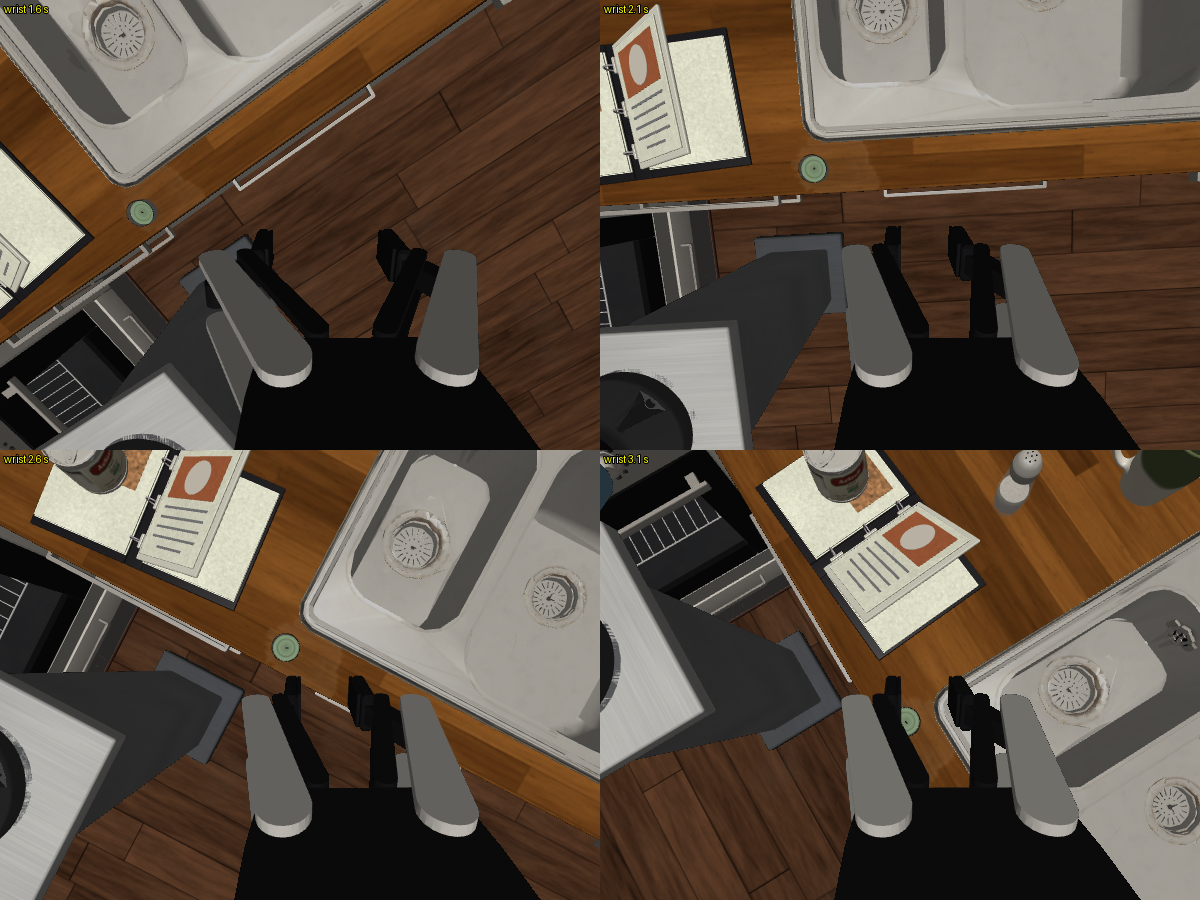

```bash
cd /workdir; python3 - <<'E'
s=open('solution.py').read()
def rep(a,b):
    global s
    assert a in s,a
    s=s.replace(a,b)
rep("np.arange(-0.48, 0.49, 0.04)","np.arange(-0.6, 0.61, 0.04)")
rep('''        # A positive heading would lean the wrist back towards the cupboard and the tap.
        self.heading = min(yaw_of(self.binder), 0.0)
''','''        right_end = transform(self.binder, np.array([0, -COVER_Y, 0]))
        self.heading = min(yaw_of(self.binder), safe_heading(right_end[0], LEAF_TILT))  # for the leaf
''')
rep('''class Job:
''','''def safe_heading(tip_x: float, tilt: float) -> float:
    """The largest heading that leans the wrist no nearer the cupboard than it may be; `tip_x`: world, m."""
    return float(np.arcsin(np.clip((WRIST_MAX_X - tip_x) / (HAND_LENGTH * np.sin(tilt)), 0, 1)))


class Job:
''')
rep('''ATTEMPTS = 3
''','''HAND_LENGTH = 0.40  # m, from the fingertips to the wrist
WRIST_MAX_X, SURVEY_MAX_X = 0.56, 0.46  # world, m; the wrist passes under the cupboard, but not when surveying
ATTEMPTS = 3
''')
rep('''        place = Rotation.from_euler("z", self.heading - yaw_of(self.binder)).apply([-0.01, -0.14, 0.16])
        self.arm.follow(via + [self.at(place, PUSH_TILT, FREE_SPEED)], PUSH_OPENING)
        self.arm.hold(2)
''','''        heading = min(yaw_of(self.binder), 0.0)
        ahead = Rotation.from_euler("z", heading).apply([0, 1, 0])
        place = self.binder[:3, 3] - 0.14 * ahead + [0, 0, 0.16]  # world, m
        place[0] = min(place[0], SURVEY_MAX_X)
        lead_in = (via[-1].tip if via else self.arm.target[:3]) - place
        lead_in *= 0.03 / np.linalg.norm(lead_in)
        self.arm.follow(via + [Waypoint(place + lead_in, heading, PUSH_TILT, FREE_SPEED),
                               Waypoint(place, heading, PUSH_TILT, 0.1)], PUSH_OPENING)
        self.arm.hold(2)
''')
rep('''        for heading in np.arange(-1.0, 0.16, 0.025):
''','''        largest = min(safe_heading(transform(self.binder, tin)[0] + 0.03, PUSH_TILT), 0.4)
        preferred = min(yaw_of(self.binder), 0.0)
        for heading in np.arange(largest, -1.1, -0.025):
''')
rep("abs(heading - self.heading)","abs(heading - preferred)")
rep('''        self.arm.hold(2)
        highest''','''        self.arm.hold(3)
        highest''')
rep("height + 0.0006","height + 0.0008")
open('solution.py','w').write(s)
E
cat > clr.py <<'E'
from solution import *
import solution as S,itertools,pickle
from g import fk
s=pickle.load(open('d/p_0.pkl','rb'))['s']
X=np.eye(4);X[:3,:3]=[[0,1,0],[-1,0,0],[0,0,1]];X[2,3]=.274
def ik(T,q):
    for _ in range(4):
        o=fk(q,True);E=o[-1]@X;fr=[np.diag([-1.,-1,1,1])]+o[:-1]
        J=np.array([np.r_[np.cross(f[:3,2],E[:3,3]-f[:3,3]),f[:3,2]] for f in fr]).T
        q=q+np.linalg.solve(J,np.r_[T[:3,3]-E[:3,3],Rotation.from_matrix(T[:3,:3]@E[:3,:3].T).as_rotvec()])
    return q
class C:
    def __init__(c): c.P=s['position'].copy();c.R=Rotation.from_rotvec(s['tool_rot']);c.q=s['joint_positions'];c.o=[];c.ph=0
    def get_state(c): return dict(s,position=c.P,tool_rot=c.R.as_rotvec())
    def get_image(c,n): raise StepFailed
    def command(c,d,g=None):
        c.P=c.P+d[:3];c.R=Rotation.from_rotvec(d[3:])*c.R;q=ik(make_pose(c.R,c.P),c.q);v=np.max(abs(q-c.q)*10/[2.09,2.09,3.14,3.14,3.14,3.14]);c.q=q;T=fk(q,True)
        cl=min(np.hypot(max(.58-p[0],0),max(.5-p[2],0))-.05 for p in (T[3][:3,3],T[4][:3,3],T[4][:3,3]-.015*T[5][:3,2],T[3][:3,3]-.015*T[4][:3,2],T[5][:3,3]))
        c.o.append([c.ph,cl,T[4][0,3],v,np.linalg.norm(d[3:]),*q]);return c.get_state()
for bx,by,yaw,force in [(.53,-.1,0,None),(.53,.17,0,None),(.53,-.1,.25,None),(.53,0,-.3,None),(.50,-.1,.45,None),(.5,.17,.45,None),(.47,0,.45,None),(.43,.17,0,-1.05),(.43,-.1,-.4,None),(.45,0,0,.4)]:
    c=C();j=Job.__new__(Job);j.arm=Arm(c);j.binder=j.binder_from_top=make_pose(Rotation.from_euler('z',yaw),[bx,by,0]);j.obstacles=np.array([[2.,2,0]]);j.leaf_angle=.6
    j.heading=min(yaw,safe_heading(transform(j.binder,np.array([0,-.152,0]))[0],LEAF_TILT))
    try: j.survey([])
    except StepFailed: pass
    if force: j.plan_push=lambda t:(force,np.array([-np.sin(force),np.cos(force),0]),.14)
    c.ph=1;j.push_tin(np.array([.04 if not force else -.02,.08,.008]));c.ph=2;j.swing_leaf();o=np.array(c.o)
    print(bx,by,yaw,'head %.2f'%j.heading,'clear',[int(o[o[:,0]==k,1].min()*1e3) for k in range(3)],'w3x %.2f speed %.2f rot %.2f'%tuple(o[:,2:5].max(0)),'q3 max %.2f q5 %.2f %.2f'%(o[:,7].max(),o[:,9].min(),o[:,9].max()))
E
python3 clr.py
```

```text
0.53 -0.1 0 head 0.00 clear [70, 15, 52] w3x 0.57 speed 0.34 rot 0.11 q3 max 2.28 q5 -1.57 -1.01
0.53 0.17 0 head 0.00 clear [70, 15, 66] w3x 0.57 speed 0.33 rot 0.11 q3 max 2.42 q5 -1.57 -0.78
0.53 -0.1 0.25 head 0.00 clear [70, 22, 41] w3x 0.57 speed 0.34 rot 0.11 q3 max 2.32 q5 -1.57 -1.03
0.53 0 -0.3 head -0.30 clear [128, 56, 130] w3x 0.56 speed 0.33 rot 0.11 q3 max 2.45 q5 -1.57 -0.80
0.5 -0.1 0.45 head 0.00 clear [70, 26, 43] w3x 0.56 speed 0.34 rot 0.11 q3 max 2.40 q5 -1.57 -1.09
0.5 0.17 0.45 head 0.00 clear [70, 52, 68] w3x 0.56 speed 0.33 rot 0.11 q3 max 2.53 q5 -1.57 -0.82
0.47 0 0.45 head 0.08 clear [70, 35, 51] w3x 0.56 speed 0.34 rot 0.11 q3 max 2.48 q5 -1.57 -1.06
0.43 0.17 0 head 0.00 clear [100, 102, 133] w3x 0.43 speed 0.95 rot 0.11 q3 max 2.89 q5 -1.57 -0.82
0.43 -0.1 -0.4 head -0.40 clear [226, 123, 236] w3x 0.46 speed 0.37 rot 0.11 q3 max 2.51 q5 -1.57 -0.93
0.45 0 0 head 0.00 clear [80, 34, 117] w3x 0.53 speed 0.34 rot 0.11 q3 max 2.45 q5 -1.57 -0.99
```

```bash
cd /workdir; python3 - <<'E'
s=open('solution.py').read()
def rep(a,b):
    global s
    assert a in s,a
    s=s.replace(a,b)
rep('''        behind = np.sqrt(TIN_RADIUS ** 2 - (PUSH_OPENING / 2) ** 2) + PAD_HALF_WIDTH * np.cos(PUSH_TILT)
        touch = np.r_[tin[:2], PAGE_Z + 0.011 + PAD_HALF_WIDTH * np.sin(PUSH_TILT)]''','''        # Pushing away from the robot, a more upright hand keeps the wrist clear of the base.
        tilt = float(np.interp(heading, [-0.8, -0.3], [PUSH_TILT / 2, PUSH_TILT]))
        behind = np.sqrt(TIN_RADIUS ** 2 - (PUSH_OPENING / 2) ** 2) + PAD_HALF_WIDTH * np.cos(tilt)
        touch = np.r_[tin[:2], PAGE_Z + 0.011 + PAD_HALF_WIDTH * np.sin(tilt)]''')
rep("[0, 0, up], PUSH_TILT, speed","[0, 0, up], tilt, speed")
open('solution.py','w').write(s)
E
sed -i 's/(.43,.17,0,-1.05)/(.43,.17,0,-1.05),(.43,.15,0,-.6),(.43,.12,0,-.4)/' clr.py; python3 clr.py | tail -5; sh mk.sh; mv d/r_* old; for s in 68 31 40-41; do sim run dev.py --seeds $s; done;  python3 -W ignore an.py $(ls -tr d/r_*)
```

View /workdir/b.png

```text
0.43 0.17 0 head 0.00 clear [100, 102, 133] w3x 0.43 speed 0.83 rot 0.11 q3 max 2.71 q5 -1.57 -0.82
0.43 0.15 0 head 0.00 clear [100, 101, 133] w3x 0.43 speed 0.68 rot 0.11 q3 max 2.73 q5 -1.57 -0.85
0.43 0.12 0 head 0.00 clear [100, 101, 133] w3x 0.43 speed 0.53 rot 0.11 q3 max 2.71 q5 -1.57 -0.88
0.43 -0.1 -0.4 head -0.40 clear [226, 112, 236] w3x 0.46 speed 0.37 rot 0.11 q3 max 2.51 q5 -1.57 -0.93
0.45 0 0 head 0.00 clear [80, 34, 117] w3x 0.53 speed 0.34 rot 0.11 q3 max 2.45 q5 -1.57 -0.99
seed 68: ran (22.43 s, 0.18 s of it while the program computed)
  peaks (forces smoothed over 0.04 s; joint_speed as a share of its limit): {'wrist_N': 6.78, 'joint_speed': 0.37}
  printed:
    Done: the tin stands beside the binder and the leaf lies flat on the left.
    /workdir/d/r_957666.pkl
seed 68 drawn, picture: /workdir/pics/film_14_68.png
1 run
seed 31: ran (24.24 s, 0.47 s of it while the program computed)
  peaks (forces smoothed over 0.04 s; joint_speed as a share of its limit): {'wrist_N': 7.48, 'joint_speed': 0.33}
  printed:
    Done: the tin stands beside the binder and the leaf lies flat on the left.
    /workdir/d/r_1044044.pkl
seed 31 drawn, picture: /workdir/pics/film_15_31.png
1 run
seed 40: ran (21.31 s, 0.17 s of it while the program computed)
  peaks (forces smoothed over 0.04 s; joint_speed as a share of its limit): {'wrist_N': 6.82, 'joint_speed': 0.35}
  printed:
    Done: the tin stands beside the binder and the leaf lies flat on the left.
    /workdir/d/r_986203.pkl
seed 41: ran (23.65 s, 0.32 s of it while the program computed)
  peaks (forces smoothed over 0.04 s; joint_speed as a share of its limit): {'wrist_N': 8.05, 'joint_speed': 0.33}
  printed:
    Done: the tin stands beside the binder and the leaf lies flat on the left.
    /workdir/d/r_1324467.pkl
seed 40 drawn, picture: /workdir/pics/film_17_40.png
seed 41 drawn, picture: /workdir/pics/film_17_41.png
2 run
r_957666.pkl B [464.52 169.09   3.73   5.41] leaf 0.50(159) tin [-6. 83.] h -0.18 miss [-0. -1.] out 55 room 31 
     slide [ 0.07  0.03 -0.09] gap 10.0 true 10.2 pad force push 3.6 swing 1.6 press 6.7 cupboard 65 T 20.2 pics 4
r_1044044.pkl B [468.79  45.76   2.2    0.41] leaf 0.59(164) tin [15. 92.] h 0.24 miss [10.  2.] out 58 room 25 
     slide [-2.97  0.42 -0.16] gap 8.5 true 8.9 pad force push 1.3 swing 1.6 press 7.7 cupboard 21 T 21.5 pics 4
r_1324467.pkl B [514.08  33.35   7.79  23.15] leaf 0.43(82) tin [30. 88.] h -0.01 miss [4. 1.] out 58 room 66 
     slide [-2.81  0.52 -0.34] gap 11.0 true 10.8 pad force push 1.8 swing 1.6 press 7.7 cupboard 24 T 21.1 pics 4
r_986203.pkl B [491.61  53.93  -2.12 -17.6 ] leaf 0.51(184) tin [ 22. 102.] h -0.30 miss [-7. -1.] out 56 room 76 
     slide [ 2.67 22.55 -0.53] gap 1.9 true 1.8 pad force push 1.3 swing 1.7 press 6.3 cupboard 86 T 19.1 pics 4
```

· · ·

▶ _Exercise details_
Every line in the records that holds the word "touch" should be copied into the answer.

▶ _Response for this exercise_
        touch = np.r_[tin[:2], PAGE_Z + 0.011 + PAD_HALF_WIDTH * np.sin(PUSH_TILT)]''','''        # Pushing away from the robot, a more upright hand keeps the wrist clear of the base.
        touch = np.r_[tin[:2], PAGE_Z + 0.011 + PAD_HALF_WIDTH * np.sin(tilt)]''')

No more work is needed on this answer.